Mientras cuenta y pone en la mesa otros cinco billetes de cien, Alicia está a punto de llorar. Se agazapa sobre sus rodillas y se cubre la cara con las manos. Luego de unos segundos, recobra la compostura y levanta la cabeza para mirarlo bien de frente, casi desafiante. Ha asumido su realidad.

– Okey, Víctor… Se acabó la comedia.

Se agacha, coge de la mesa la pila de billetes y cuenta en voz alta:

– Cien, doscientos…

Con mano firme y a toda velocidad, como si se tratase de un mazo de naipes, cuenta el dinero. Luego, deja caer lentamente cinco billetes de cien en la mesa y le dirige una sonrisa amable:

– Te devuelvo los quinientos de las clases. Eres un alumno tan dotado, y he disfrutado tanto, que no sería decente cobrarte.

Guarda el resto del dinero en su bolsito y se levanta.

– Voy a pedir un taxi.

Halagado, Víctor sacude la cabeza y ríe de buena gana.

– Debo reconocer que tienes clase. Y que eres muy inteligente. Coge tus quinientos y siéntate -y le tiende una mano, para que se acomode a su lado.

– ¿Me invitas a un trago?

– Claro. ¿Qué deseas?

– Un coñac.

– ¿A esta hora?

– Sí, necesito algo fuerte.

Él se dirige al bar y elige dos copas panzonas. Coge una botella negra, opaca, inclinada sobre una cureña napoleónica y sirve dos Courvoisier XO.

Alicia apura casi todo el contenido de un solo trago, y sin brindar.

– Supongamos -dice Víctor, que apura su café amargo y saborea luego un primer sorbo de coñac – que yo te diera llave de esta casa en calidad de amante mía, con una asignación de tres mil dólares mensuales, y que te deje un carro bueno con la gasolina gratis… ¿Te interesaría trabajar para mí?

La cara de Alicia se convierte en el estereotipo del asombro, como si dijera: "¡Mira con la que se me apea este, ahora!"

Se para de un brinco, da unos pasos.
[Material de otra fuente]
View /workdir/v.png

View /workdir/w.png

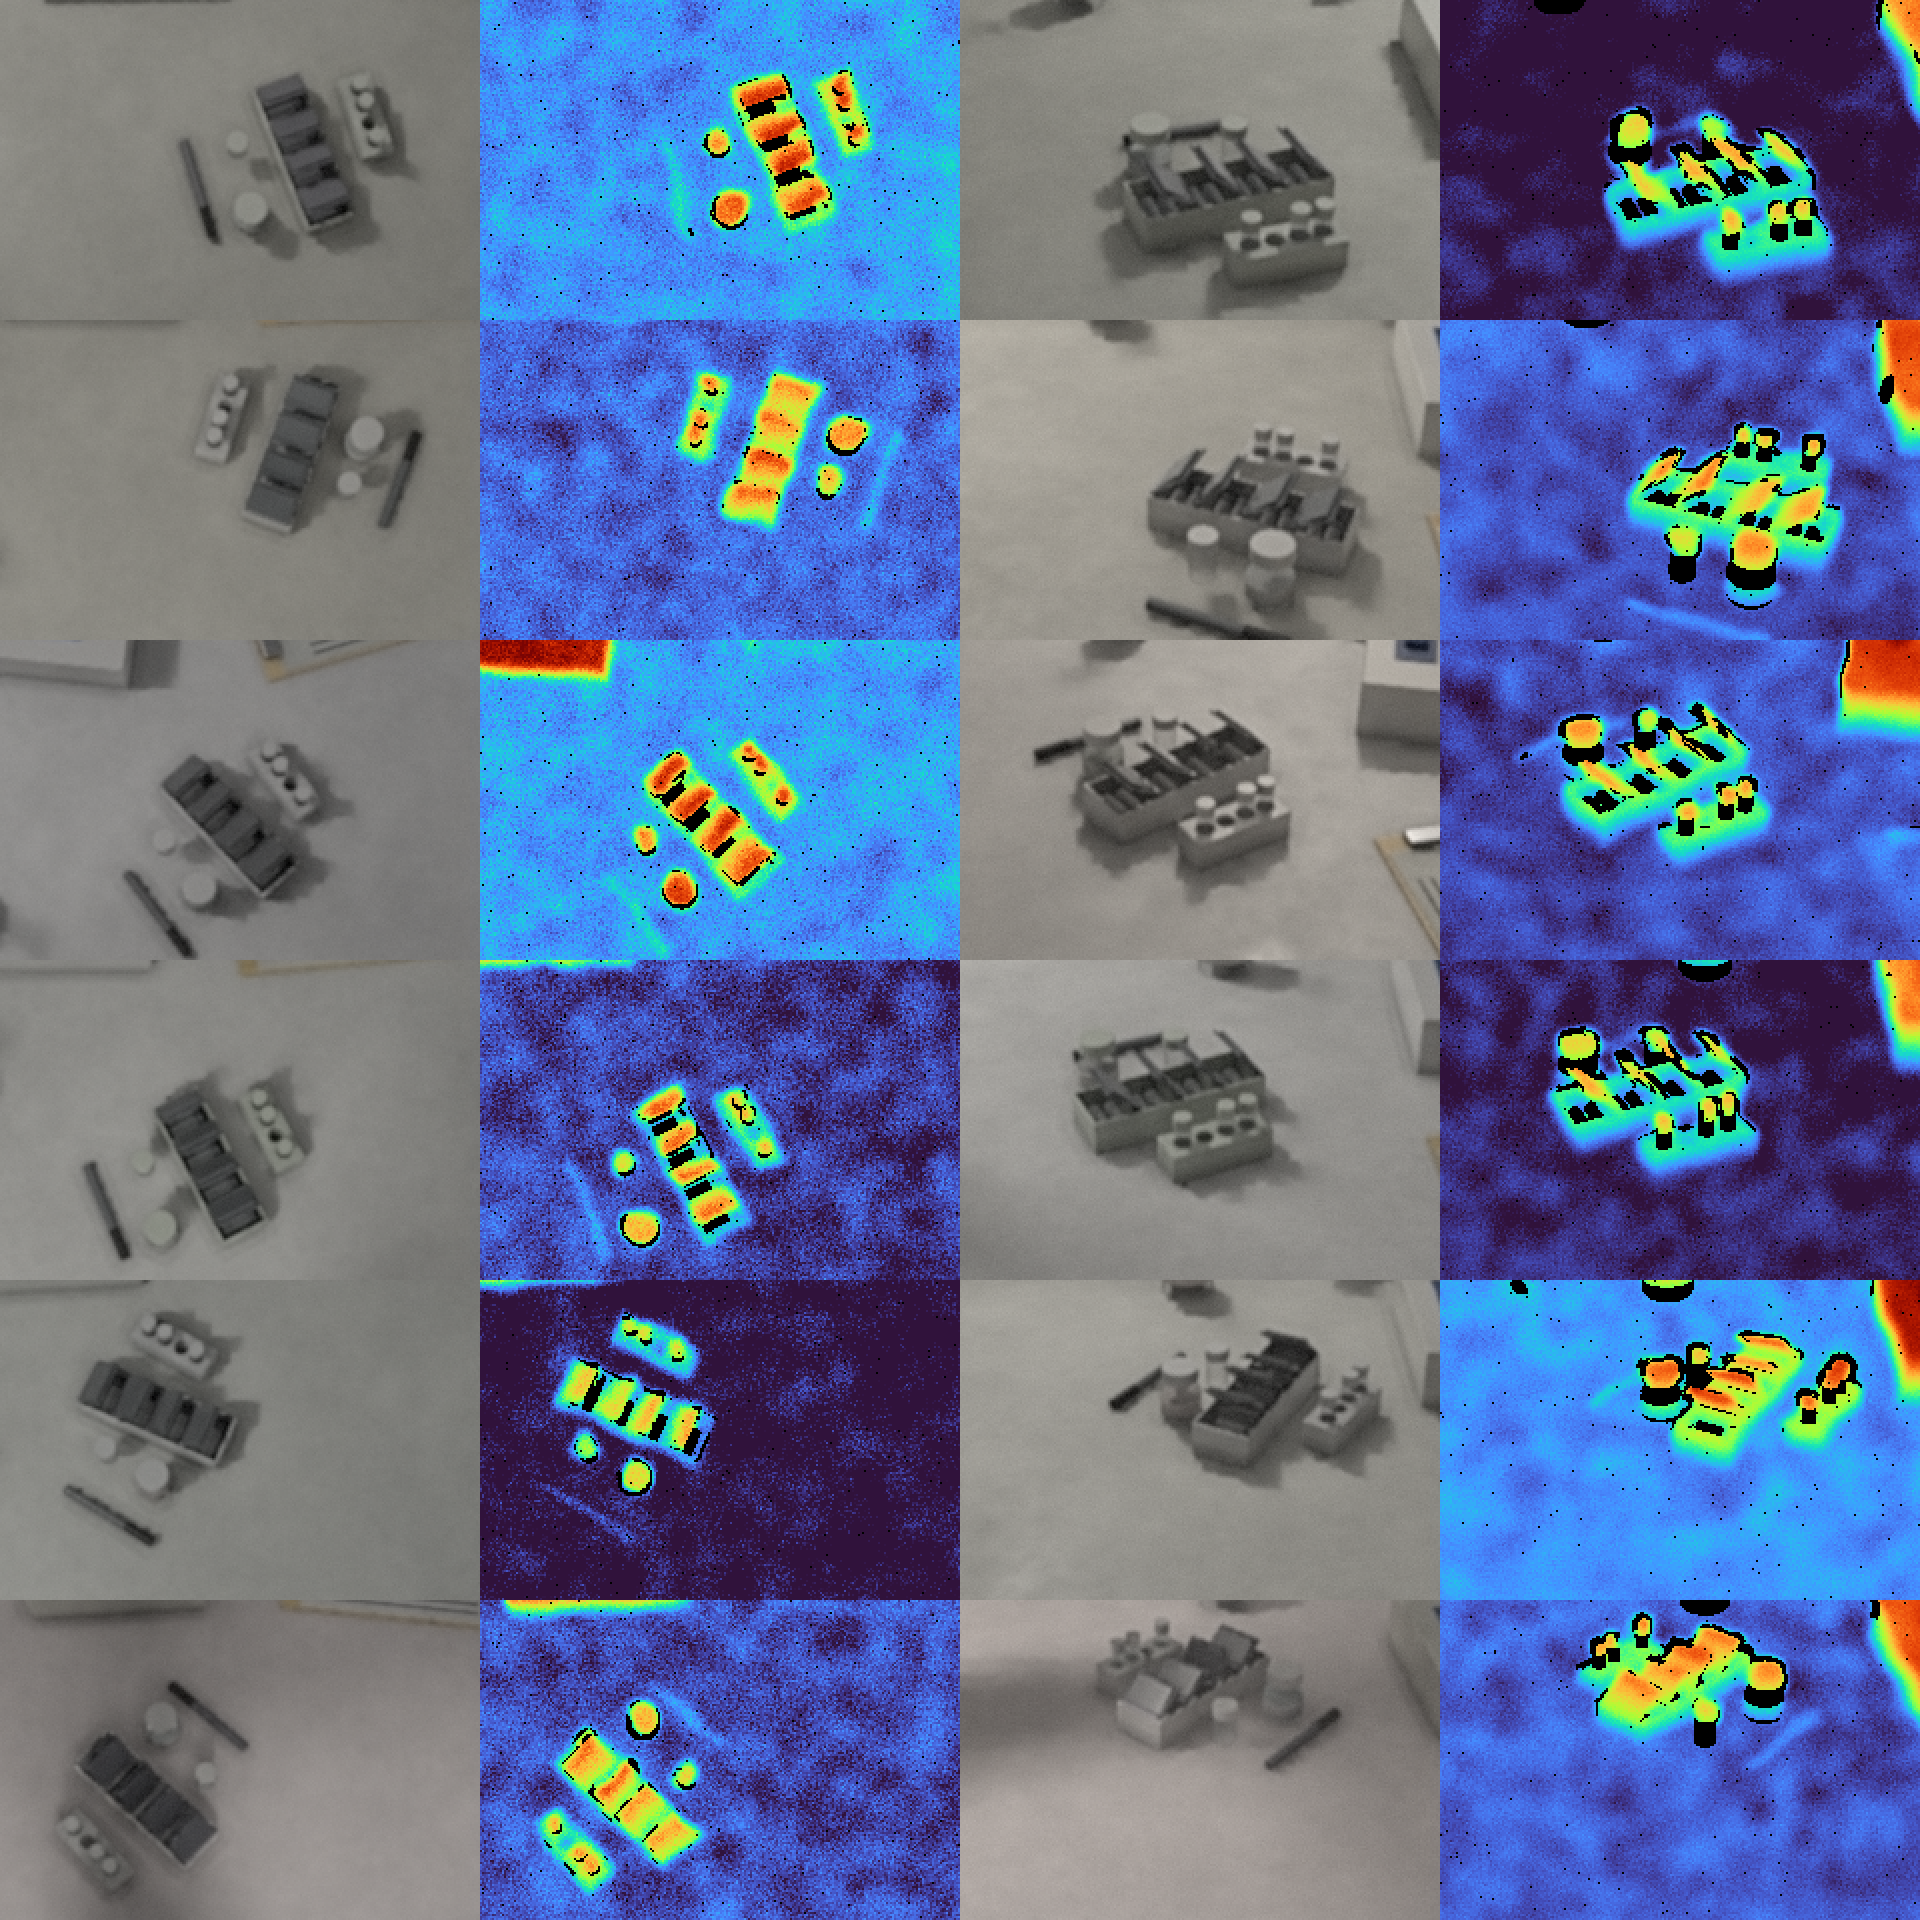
Respira lentamente, lo escruta, sonríe escéptica, duda. Sus ojos se mueven muy de prisa, busca una respuesta en el techo, en una pared. Vuelve a sonreír y hasta deja escapar una risita. Se tapa la boca con un gesto tímido mientras con la punta del tacón, recorre coqueta las volutas del embaldosado. Se muerde los labios. Vuelve a sentarse. Lo necesita. La propuesta de Víctor le ha movido el piso. Intuye que el game de cinco días que ha estado jugando con él, ha dado de pronto un salto cualitativo. Grandes Ligas, Monza, Le Mans, Wimbledon… Por la cabeza sólo le pasan tonterías. No atina a encontrar algo ingenioso que responder; algo en consonancia con lo inesperado de la nueva proposición.